Speaker discusses the future of storytelling and interactive cinema

Princeton, N.J. -- Glorianna Davenport, director of the Interactive Cinema Group at the Media Laboratory at the Massachusetts Institute of Technology, will be the second speaker for Series in New Media, which is aimed at encouraging interdisciplinary interest in new media.

Her presentation, titled The Future of Storytelling and Interactive Cinema, is scheduled for 4:30 p.m., Thursday, April 23, 1998, in the large auditorium (Room 104) of the Computer Science Building on Olden Street in Princeton. The Series in New Media is open to the public.

Sponsored by Wayne Wolf, professor of electrical engineering in Princeton University’s School of Engineering and Applied Science, Series in New Media hosts speakers who discuss different multimedia venues being explored and used. Davenport will discuss how storytelling throughout the ages has been shaped by changing technologies.

"Digital media and networked two-way channels are transforming our access to knowledge, our inventions and our artistic messages," Davenport said. "As we create narratives for our future, artists are redefining the relationship between maker and recipient. Over the past two decades, storytellers have struggled with the paucity of the engineered environment. As makers and audience alike, we were, per force, ‘users’ doomed to type, point, and click our way through the digital universe regardless of the task at hand.

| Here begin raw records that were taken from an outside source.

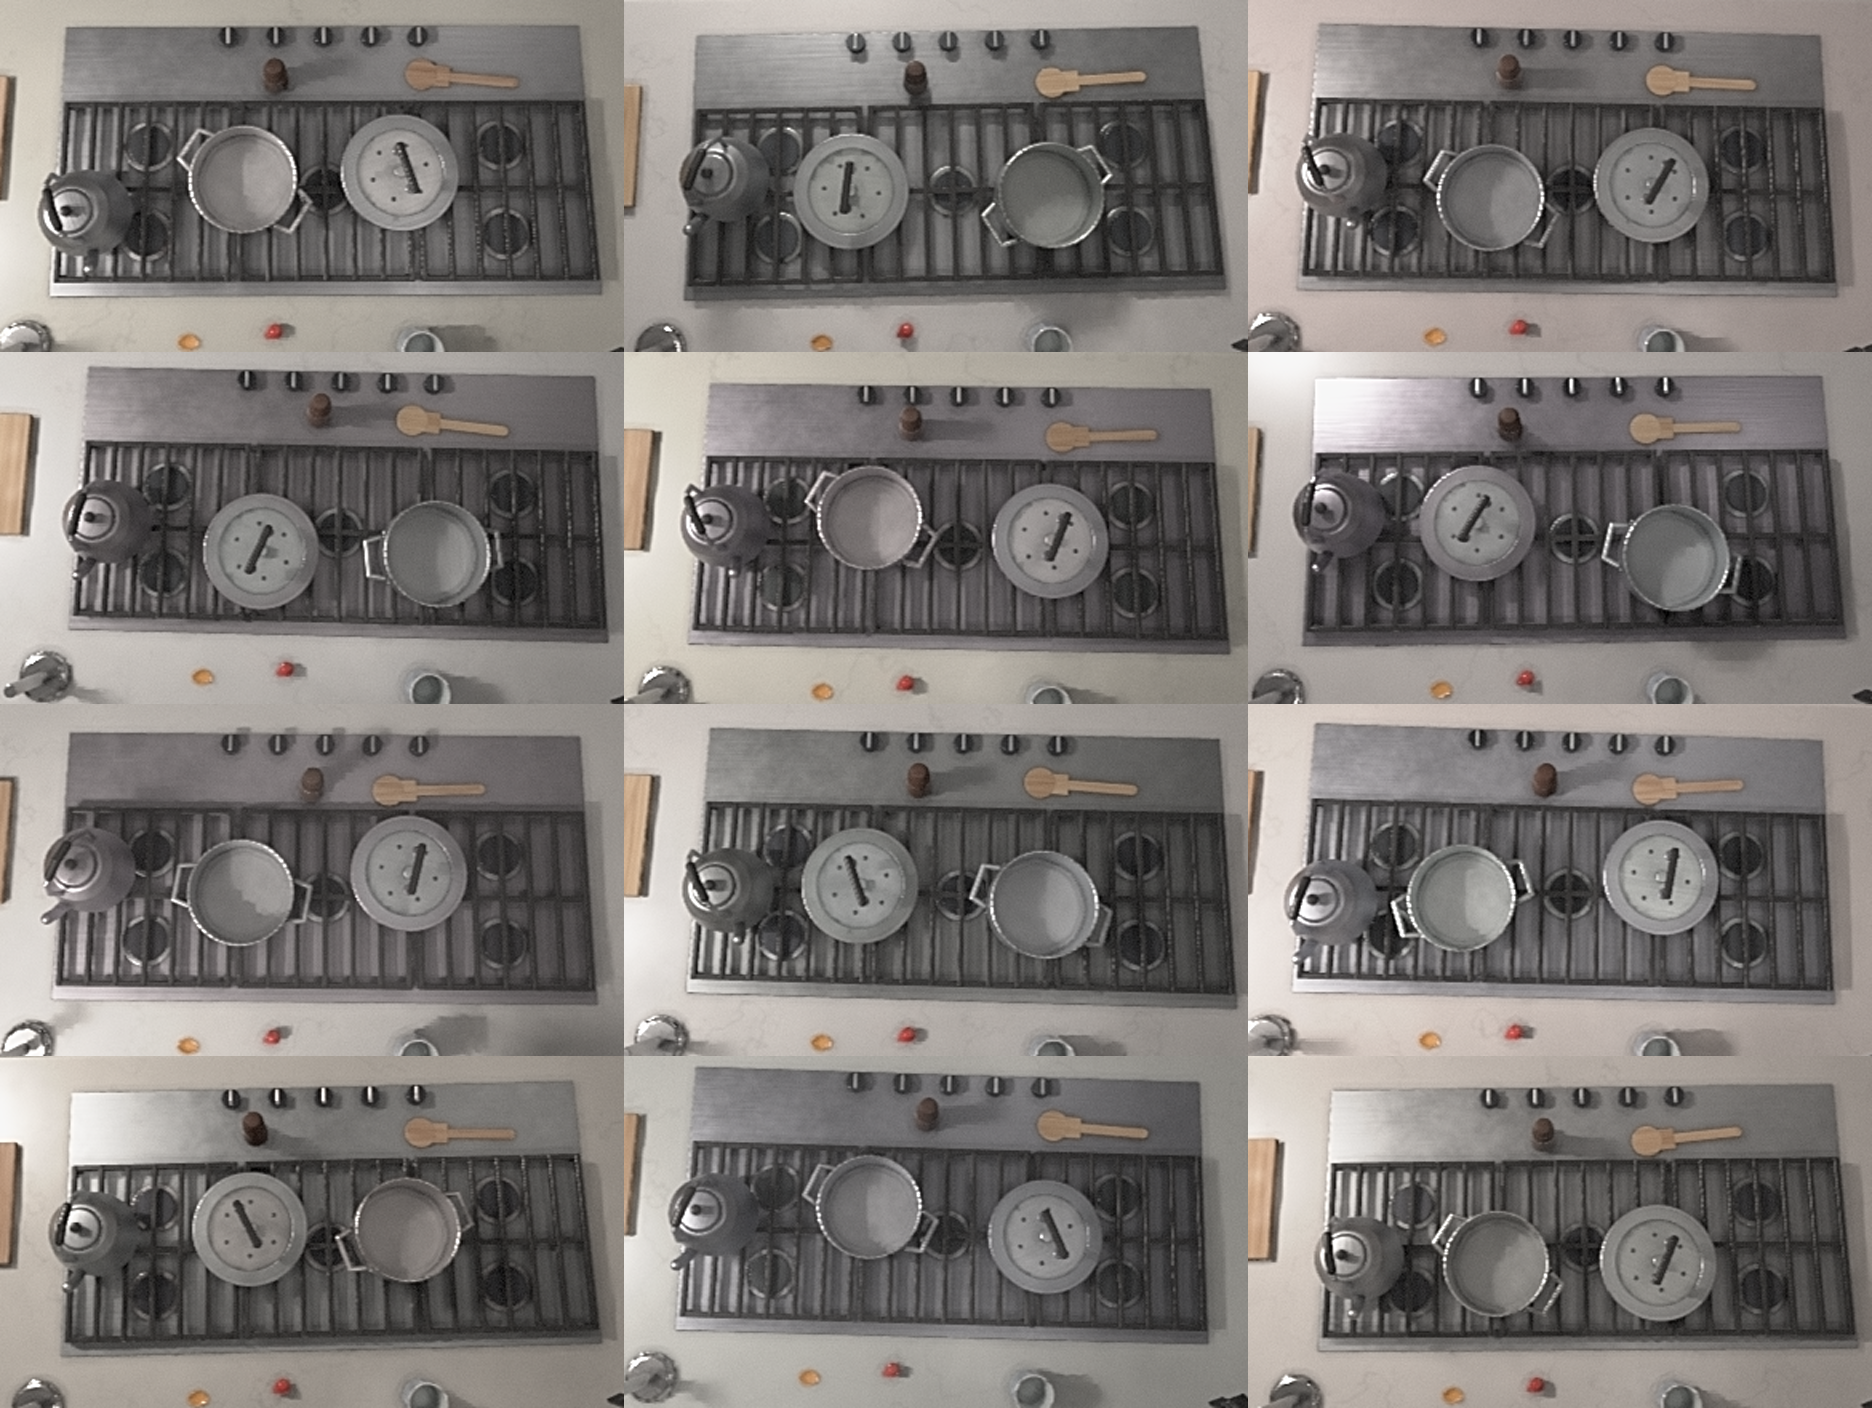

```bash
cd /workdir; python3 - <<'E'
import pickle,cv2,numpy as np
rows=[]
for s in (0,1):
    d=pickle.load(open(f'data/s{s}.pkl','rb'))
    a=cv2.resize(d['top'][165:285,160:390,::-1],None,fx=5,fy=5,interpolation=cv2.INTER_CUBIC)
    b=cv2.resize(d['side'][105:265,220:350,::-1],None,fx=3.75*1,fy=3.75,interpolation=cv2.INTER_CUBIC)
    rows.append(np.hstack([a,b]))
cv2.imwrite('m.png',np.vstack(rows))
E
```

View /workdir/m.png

So far, video games are the only form of electronic entertainment that has successfully shaken the general public’s notion of television viewing."

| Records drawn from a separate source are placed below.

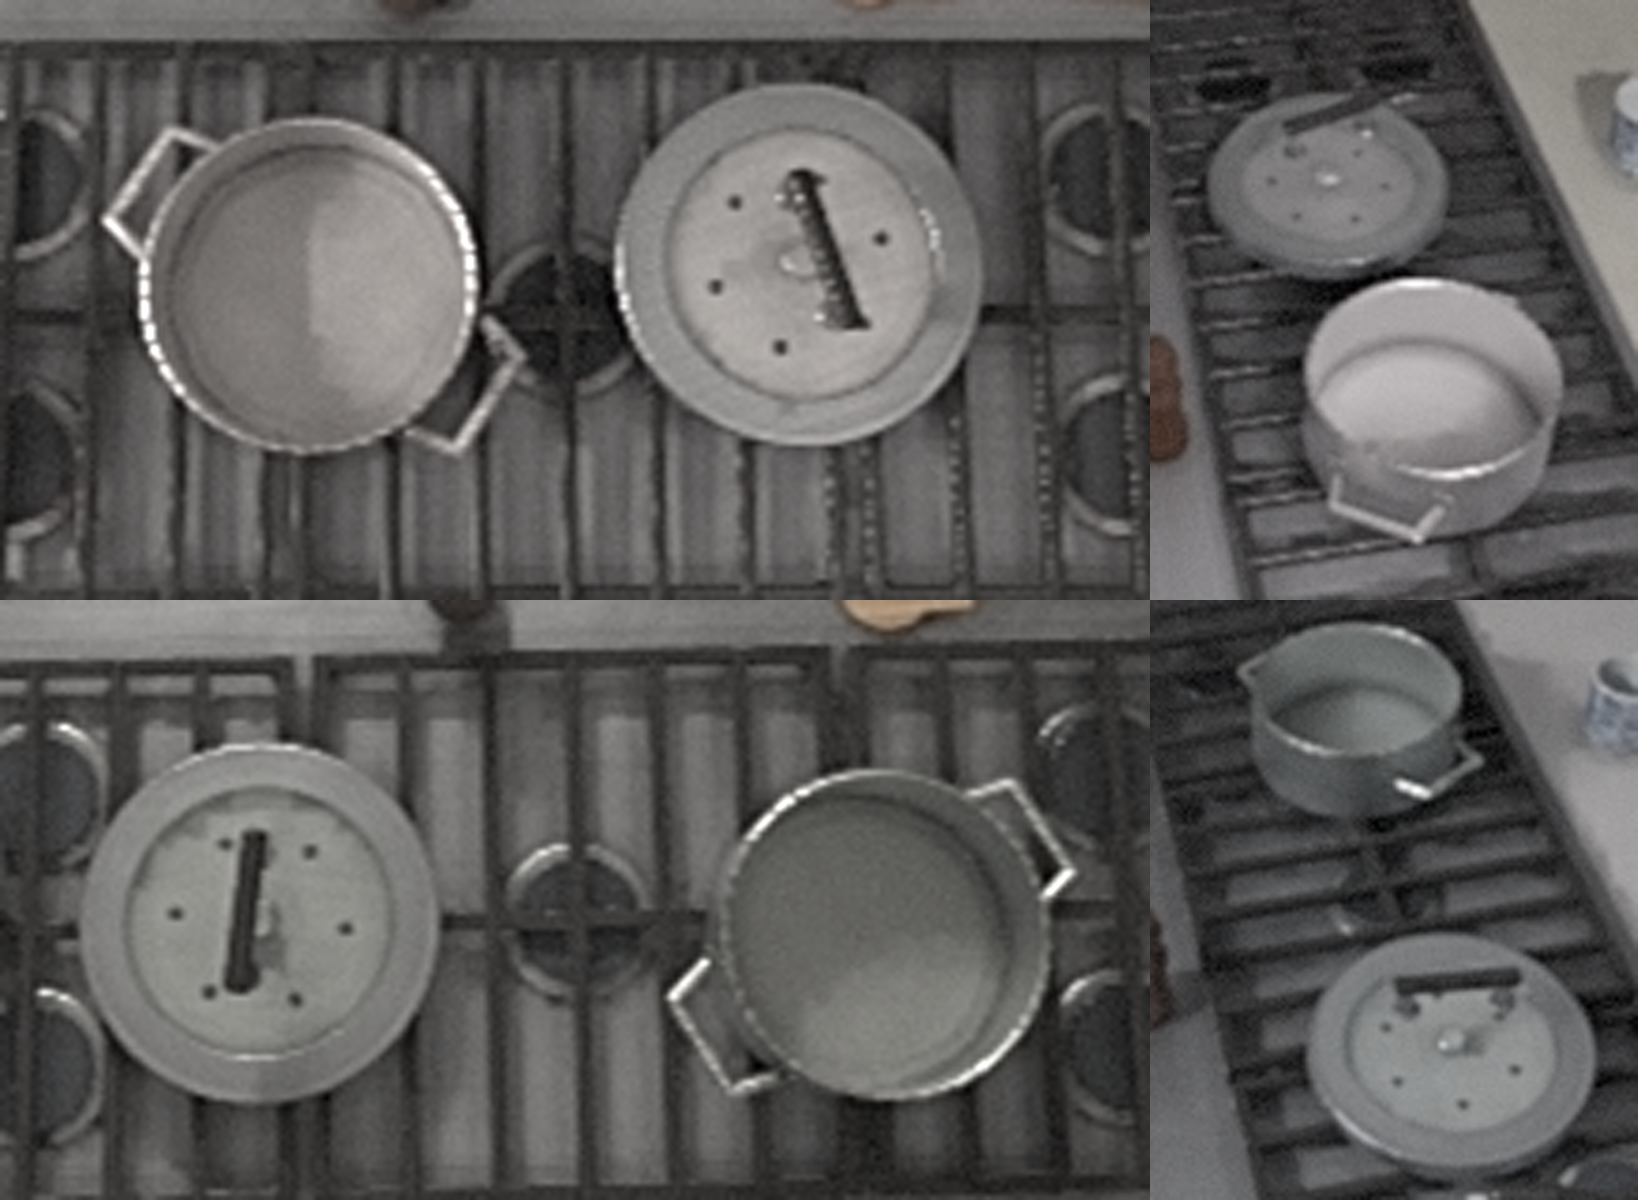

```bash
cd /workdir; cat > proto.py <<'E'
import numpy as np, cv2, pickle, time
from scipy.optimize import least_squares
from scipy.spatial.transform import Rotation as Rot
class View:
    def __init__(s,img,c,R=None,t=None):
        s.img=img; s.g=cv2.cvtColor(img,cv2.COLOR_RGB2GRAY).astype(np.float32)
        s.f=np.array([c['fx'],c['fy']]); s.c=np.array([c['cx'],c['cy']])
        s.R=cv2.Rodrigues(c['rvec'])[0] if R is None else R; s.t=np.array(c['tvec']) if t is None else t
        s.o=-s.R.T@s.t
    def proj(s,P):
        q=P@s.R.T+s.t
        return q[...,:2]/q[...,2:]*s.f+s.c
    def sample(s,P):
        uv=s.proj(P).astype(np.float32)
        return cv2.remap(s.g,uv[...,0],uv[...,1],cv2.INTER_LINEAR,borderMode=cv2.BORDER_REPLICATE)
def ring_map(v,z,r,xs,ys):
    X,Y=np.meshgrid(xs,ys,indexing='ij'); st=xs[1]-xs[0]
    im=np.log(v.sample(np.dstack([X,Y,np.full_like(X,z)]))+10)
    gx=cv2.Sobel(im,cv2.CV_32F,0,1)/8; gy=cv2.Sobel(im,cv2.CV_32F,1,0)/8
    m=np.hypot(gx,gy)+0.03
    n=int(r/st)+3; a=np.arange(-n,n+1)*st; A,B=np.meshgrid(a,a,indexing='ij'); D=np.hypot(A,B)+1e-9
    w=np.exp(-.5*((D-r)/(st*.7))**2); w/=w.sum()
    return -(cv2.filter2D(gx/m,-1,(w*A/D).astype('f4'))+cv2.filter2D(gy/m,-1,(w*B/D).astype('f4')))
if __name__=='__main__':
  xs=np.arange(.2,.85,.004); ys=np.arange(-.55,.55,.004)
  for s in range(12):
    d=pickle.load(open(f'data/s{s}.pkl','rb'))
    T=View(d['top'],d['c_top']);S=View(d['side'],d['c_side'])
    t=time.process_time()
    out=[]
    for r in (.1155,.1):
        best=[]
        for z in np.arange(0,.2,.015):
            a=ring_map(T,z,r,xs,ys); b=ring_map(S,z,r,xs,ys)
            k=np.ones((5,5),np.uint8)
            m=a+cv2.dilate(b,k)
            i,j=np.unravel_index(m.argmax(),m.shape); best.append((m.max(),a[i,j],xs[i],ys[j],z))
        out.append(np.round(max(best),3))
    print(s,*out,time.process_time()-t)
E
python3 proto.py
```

Davenport added that recent breakthroughs in sensor technology, computer vision, immerse display devices, and the construction of semi-autonomous software agents are rapidly changing the face of information and entertainment delivery. "The next generation of computer media will feature information-rich, dynamically adaptive distributed environments which seamlessly merge the real and virtual worlds," she said. "As bits themselves become graspable and manipulable, the separation between maker and consumer shrinks dramatically, while the connection between consumer and story becomes more tangible, personalized and intimate."

Davenport is trained as a documentary filmmaker and has achieved international recognition for her work in new media forms. Her research explores fundamental issues related to the collaborative co-construction of digital media experiences, where the task of narration is split among authors, consumers, and computer mediators.